Затаив дыхание, вытянув жилистые шеи, подставляя уши к самому лицу чтеца, напряженно слушали телеграммы с войны. Цифры убитых и раненых заставляли навзрыд плакать женщин и угрюмо смотреть тяжелыми взглядами в землю мужчин. И сейчас же по-детски радовались, высказывая наивное одобрение, при известии о том, что казаки расстреляли китайца шпиона или что при перестрелке на передовых позициях захвачено несколько пленных.
Стали ругаться японцем и Маньчжурией; храбрых в драке и озорников называли -- Стессель, Куропаткин.
Приходили в неописуемый восторг от мальчика Зуева, разведчика.

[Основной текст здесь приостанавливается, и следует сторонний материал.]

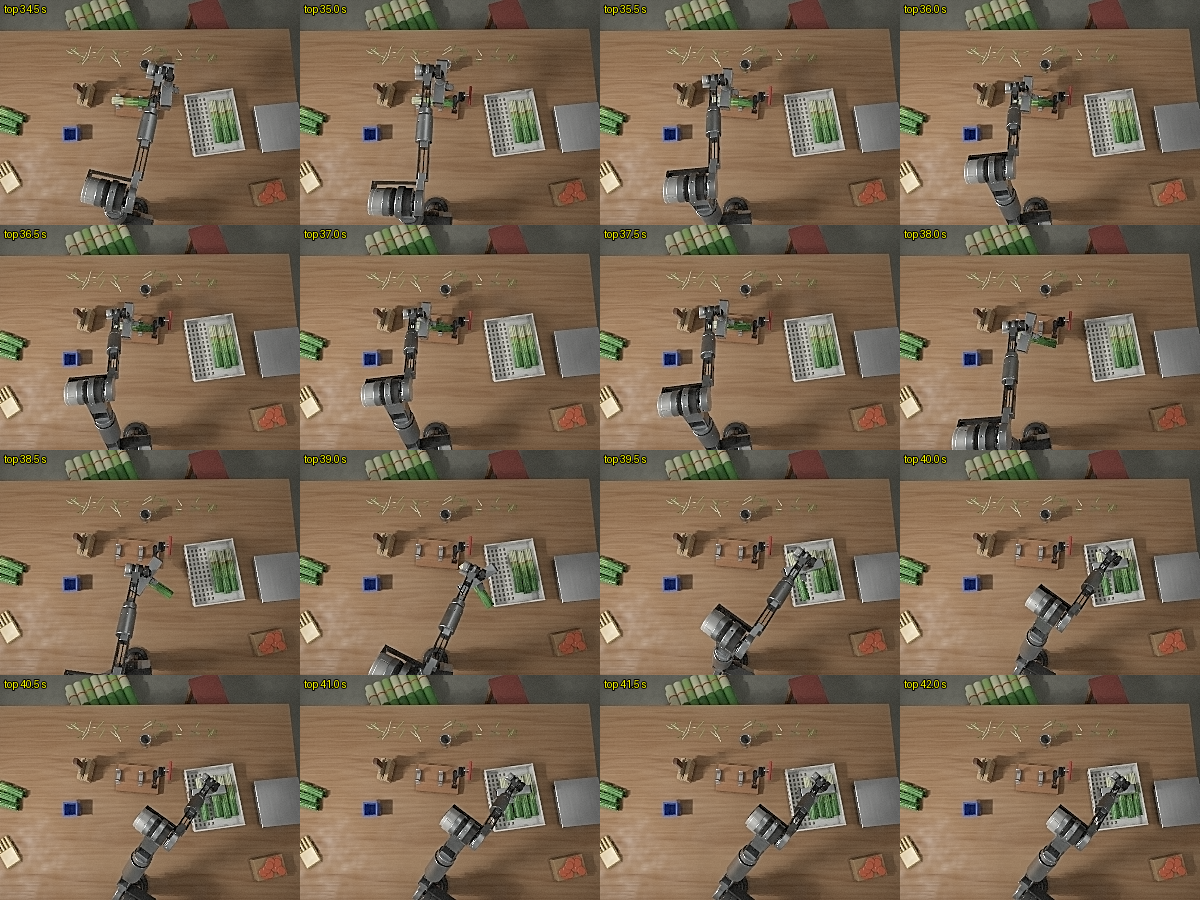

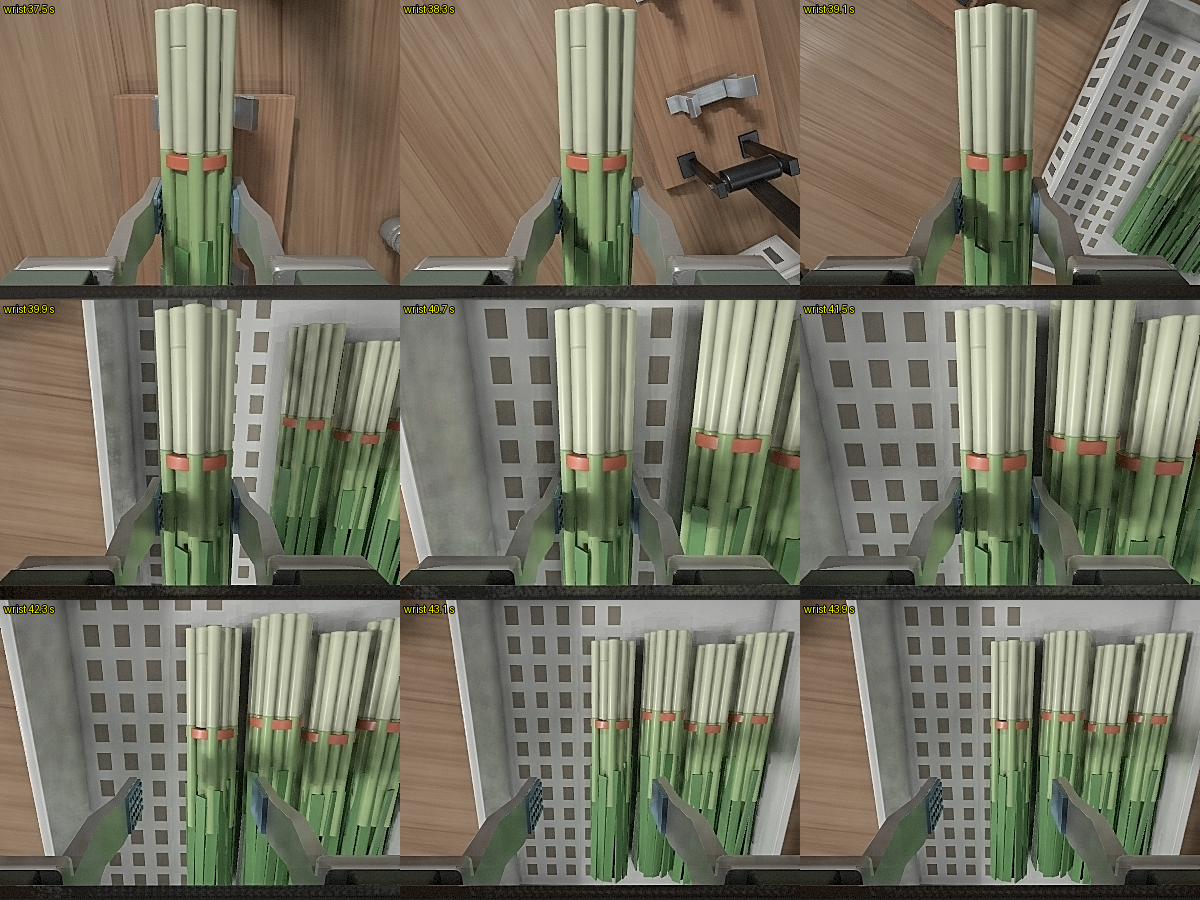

Все верили, что победа будет на нашей стороне, что, "натрепав японцам холку", солдаты к осени воротятся домой, но когда набор повторился, выхватив всех здоровых и крепких мужчин из уезда, когда все чаще и чаще приходили известия о поражениях русской армии, заволновались и затосковали серяки и ядом на душу легла "измена".
Кто и как изменял и кому, люди не знали, но все неудачи и промахи полководцев приписывали "ему" -- таинственному, хитрому и жестокому, продающему кровь народную за золото.
Стали реже сходиться и меньше толковать о Востоке: закралась тупая безнадежность в душу, лишнее слово бередило сердце.